Je souhaite également que cette assemblée puisse se dérouler au mieux et nous permette de répondre dans un climat plus serein que l'année dernière aux questions qui nous ont été envoyées et à celles que vous nous poserez. Nous avons la volonté de répondre à un maximum de questions mais dans de bonnes conditions et dans un délai raisonnable. Cette assemblée n'est en particulier pas le lieu de répondre aux questions qui concernent les litiges qui sont toujours pendants devant les tribunaux ni à celles qui ne concernent pas l'exercice écoulé.
Comme l'an passé, je voudrais brièvement retracer pour vous les événements les plus marquants de l'année sous revue, avant de céder la parole au Vice-Gouverneur qui présentera et commentera les comptes annuels de l'exercice 2005.
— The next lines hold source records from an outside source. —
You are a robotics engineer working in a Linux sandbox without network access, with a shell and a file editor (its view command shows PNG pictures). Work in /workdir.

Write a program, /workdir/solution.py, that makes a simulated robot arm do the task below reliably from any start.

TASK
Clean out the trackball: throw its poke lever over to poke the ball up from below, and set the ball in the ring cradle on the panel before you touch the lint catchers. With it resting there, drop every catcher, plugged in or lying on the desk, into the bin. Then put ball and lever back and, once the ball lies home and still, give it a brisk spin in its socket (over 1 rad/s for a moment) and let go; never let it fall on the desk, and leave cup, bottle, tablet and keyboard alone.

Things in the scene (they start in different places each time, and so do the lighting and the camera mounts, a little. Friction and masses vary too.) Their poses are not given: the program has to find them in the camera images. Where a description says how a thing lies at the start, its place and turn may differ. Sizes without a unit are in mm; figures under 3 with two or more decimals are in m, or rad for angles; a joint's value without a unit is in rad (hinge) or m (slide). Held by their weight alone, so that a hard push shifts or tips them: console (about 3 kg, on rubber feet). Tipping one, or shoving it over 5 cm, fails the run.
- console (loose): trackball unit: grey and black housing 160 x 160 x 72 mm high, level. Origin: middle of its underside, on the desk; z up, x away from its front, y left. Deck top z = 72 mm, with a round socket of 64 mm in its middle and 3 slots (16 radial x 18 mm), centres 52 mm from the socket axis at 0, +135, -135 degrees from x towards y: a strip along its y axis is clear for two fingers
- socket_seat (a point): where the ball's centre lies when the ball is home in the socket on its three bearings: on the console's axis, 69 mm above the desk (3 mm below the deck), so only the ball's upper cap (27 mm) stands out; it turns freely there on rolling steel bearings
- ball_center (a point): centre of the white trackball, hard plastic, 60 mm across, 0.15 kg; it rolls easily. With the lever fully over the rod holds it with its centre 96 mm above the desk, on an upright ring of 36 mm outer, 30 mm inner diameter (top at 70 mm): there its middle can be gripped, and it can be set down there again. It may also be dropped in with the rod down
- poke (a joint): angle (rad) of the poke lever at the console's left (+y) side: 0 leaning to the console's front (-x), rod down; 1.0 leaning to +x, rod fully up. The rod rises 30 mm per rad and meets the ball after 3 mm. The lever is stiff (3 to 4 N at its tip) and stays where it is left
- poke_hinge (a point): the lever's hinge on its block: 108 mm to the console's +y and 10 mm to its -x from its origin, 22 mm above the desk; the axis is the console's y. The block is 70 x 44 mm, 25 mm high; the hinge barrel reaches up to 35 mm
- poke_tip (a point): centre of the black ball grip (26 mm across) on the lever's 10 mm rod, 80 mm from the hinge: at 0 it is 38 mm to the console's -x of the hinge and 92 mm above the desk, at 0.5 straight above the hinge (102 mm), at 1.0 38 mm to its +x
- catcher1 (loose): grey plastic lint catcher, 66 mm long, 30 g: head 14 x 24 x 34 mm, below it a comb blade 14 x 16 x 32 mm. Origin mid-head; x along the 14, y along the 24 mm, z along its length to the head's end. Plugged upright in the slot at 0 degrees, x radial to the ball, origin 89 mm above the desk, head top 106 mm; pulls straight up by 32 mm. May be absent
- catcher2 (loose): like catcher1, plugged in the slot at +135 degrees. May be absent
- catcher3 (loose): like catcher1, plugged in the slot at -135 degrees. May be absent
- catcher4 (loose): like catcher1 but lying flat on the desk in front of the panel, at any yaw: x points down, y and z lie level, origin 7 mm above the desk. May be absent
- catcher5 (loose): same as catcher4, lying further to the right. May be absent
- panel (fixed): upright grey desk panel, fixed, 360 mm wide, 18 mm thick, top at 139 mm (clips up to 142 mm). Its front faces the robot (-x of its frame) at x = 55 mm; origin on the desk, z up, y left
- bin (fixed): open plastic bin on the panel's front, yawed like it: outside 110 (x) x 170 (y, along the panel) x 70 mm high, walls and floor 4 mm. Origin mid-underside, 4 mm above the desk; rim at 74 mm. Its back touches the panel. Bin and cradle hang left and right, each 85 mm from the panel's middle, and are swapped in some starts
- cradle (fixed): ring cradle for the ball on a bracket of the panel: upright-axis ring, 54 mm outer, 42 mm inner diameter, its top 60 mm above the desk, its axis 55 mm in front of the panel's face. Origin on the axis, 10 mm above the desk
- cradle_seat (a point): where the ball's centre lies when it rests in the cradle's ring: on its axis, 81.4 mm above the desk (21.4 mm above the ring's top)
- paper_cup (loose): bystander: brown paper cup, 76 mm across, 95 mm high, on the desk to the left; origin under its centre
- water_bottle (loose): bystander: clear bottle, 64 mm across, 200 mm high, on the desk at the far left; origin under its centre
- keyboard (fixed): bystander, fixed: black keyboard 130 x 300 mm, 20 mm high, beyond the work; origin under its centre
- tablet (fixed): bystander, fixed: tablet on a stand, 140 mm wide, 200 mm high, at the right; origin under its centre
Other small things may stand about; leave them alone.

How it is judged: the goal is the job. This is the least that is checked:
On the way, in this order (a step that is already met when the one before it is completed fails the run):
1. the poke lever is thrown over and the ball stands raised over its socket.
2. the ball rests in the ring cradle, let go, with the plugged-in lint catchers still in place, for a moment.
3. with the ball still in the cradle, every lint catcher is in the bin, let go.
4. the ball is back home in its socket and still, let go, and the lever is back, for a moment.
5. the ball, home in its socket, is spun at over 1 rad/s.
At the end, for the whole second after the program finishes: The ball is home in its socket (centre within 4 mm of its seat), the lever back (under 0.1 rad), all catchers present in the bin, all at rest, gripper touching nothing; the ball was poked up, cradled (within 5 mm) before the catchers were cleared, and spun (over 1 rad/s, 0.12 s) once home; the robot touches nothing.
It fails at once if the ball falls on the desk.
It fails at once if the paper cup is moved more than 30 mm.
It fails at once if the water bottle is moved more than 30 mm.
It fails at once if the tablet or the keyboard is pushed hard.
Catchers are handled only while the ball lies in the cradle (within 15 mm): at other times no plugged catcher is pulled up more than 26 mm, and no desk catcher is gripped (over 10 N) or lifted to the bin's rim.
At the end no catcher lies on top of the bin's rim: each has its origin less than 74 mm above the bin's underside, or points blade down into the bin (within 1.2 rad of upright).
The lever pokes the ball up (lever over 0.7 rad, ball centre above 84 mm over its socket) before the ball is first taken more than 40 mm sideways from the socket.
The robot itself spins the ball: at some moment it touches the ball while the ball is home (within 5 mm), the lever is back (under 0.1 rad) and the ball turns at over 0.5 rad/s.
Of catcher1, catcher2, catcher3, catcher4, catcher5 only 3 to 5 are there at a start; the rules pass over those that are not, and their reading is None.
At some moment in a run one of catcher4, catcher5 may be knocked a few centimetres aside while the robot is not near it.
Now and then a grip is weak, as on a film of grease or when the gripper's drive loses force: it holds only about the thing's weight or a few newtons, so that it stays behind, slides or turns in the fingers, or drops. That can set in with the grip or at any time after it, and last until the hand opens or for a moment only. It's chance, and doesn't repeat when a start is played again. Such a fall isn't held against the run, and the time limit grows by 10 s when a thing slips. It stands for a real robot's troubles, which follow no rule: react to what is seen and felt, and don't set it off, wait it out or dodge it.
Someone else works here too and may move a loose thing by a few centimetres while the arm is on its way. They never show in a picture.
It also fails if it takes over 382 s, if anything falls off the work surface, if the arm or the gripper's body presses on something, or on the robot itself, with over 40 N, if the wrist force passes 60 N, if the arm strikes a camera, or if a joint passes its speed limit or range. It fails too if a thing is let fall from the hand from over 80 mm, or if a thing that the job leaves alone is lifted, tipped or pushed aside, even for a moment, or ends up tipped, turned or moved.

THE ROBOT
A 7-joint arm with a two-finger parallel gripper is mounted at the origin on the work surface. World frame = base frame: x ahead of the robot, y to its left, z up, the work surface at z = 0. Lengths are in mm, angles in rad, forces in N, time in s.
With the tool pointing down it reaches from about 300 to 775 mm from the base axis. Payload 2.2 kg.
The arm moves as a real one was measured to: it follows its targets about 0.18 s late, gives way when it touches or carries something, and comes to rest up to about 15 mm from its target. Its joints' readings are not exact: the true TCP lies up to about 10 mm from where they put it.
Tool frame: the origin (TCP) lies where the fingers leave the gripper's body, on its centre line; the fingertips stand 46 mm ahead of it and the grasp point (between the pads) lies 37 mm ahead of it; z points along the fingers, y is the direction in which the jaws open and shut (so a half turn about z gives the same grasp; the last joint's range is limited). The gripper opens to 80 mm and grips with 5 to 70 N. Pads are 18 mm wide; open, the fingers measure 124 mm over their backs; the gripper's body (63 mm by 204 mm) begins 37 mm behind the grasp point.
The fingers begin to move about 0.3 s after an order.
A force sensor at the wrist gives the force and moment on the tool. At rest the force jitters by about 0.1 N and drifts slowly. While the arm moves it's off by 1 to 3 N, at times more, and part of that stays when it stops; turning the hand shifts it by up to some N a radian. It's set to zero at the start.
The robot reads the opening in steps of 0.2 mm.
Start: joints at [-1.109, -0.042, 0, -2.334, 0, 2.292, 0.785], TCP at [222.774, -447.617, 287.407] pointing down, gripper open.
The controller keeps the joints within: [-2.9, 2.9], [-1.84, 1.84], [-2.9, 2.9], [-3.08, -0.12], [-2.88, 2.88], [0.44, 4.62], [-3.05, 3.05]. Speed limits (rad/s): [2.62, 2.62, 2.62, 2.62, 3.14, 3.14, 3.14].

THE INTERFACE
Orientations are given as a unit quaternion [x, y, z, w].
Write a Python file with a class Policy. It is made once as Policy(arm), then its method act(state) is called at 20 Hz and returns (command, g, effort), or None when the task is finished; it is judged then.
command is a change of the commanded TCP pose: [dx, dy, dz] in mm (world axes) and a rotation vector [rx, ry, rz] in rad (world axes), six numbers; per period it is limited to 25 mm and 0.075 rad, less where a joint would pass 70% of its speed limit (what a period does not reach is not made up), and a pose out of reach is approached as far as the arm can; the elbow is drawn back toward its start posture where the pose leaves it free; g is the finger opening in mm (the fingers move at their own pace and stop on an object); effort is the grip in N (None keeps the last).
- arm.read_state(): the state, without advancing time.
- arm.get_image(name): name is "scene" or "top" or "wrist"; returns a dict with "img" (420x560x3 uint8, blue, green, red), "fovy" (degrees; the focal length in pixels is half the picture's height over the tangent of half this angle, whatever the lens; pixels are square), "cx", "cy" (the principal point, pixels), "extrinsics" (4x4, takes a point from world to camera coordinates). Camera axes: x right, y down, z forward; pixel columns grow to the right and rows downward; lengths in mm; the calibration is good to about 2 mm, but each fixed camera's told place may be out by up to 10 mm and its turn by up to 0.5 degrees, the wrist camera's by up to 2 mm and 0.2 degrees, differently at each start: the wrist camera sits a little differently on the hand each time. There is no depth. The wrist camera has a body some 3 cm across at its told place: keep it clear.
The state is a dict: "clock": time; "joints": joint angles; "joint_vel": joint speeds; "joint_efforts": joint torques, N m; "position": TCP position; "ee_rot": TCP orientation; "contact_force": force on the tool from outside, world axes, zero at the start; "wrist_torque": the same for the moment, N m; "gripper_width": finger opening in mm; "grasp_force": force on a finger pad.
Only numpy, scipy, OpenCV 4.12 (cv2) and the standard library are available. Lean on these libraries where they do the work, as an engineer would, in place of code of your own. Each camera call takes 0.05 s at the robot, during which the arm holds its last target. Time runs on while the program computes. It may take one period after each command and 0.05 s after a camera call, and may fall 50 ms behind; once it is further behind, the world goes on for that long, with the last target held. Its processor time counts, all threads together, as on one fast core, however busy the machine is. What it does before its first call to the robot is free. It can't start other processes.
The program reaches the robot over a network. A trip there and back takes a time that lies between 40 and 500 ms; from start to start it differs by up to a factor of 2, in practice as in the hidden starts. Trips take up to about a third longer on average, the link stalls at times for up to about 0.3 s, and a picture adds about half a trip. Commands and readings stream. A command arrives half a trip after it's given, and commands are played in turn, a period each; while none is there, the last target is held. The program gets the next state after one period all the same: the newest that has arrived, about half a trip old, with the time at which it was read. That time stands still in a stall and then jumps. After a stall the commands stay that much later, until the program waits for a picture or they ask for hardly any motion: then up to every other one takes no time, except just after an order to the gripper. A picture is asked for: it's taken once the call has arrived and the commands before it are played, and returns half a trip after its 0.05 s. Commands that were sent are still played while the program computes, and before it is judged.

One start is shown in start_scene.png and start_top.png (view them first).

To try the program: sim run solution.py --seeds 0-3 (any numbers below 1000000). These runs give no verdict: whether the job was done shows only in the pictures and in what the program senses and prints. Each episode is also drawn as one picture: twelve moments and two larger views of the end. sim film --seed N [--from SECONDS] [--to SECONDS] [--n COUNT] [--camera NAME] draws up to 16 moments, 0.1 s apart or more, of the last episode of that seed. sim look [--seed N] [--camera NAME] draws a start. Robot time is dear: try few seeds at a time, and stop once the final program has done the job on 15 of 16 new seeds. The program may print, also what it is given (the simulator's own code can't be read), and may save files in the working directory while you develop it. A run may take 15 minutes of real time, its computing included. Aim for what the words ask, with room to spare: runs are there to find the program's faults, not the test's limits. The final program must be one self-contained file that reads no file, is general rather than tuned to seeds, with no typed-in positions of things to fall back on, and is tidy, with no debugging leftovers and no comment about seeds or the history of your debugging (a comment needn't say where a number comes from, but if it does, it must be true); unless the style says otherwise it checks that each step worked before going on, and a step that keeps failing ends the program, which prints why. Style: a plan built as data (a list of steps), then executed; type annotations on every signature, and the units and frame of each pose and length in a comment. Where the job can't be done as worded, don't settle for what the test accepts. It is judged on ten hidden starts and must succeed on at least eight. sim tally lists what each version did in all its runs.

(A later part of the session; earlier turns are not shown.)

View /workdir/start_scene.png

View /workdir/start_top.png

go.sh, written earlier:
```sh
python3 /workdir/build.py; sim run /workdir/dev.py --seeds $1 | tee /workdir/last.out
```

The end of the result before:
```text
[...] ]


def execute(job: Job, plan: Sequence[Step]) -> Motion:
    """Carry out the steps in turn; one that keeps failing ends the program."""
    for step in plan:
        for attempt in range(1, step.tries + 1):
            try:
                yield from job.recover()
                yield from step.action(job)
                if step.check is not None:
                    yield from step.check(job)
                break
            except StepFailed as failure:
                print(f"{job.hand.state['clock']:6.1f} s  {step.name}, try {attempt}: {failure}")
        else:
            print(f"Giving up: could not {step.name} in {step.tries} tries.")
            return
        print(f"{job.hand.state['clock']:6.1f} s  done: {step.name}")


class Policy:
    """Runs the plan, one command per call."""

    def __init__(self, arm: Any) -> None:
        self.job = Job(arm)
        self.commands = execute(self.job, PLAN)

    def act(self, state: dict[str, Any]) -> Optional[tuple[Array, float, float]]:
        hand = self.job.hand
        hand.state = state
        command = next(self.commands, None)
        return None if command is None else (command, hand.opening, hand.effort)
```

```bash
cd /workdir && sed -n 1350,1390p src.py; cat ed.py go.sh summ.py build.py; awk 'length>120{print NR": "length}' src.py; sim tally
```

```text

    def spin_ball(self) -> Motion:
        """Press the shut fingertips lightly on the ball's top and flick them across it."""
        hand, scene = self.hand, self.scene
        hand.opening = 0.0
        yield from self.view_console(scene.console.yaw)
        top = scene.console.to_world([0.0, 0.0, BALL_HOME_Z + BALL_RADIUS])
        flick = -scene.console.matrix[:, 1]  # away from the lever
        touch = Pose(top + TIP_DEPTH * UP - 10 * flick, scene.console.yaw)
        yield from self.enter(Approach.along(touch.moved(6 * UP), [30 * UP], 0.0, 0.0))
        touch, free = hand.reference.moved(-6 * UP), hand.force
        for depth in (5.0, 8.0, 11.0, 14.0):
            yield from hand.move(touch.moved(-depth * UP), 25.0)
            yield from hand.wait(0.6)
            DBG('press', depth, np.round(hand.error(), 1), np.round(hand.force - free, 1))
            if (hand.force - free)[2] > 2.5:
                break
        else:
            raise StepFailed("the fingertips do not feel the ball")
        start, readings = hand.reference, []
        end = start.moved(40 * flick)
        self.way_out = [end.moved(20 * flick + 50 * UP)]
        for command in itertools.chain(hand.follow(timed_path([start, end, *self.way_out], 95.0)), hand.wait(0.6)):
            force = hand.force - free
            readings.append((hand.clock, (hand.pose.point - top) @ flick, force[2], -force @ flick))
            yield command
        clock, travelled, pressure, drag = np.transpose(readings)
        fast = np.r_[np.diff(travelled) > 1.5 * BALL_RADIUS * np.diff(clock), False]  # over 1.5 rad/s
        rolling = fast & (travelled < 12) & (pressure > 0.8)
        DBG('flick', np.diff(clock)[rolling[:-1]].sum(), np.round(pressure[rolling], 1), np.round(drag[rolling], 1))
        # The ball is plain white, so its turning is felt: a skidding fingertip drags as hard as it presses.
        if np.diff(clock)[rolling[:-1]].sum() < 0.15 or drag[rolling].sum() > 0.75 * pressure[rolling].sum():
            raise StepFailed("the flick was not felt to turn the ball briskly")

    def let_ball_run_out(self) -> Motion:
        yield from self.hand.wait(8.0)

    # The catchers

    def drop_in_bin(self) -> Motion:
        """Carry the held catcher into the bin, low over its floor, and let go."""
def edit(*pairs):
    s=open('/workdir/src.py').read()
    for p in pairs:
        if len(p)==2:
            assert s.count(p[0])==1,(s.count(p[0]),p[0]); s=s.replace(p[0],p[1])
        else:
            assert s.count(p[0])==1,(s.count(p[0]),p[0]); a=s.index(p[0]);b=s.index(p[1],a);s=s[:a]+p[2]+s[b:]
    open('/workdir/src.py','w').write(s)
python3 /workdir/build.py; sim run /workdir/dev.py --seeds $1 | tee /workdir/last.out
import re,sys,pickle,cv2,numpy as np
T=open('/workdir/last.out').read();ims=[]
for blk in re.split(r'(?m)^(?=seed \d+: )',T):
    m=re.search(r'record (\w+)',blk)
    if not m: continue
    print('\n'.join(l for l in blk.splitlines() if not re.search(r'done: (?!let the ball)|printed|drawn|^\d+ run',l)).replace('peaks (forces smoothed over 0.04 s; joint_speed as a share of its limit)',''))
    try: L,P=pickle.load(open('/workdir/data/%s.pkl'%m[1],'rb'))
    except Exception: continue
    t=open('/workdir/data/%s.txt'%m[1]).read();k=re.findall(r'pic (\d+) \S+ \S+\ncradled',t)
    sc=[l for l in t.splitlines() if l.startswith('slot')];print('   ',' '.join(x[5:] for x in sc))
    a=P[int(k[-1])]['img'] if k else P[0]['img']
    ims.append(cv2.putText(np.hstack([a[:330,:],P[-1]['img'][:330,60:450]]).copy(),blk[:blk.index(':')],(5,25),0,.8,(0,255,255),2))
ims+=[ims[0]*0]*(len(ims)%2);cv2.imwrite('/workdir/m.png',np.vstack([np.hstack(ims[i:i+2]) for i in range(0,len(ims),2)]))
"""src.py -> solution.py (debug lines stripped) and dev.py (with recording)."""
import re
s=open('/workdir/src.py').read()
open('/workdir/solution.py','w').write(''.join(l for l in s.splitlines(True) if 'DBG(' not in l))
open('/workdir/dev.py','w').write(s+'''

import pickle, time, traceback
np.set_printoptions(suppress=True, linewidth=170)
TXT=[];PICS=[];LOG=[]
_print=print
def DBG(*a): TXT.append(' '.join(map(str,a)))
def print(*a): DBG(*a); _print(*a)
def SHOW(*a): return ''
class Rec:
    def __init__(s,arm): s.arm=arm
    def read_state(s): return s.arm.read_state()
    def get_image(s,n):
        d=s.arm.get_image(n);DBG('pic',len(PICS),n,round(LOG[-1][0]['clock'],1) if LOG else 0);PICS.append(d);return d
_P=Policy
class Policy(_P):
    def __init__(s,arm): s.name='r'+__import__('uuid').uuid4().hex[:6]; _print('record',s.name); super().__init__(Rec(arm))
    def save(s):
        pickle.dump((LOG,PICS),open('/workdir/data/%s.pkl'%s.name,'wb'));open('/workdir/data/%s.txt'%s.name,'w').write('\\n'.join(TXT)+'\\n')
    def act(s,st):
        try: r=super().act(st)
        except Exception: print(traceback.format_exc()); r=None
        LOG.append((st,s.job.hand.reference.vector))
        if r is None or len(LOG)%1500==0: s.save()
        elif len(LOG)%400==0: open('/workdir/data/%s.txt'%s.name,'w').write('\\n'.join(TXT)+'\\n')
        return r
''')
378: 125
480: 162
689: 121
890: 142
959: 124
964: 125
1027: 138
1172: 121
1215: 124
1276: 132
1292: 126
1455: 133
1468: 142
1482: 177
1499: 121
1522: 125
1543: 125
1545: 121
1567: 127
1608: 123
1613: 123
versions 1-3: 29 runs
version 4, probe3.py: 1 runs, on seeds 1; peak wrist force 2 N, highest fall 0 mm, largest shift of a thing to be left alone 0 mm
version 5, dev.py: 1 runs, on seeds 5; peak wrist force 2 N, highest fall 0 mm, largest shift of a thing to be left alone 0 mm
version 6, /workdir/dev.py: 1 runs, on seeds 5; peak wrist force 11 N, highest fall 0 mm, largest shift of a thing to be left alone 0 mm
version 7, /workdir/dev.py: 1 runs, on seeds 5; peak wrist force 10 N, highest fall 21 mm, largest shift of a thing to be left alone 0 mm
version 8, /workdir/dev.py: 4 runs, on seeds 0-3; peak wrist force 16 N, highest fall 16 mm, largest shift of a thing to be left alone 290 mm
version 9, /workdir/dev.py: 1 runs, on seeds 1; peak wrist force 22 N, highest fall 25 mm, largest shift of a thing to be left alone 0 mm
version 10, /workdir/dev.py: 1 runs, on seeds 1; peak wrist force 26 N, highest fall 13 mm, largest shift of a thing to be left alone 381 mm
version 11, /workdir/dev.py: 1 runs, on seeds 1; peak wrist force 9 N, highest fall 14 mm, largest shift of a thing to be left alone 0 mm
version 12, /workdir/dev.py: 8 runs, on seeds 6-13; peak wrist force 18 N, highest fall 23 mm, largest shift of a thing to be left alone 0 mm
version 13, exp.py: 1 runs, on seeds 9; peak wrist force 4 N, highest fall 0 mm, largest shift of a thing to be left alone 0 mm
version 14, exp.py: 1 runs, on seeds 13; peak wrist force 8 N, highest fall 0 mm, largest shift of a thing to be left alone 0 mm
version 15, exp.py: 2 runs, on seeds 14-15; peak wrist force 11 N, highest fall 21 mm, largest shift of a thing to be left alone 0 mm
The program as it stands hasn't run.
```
Différents projets nouveaux confiés à la Banque par les autorités publiques et l'ensemble des acteurs économiques témoignent de la confiance que l'ensemble de la société belge continue à accorder à notre institution. Le projet principal porte sur l'avenir des moyens de paiement. En 2004, les ministres des finances, de l'économie et de la protection de la consommation ont chargé la Banque d'organiser une concertation nationale sur l'efficacité des systèmes de paiement en Belgique. A cette fin, la Banque a mis sur pied un Groupe de pilotage sur l'avenir des moyens de paiement, dans lequel toutes les parties concernées sont représentées.
En 2005, ce groupe de pilotage a publié deux rapports: le premier porte sur les coûts, les avantages et les inconvénients des différents moyens de paiement, et le second sur la modernisation des circuits de paiement utilisés par les pouvoirs publics. Ce groupe de pilotage devrait encore aborder la question du passage à la Single Euro Payment Area, qui permettra d'intégrer les systèmes de paiement de différents pays et de rendre les paiements transfrontaliers plus efficaces.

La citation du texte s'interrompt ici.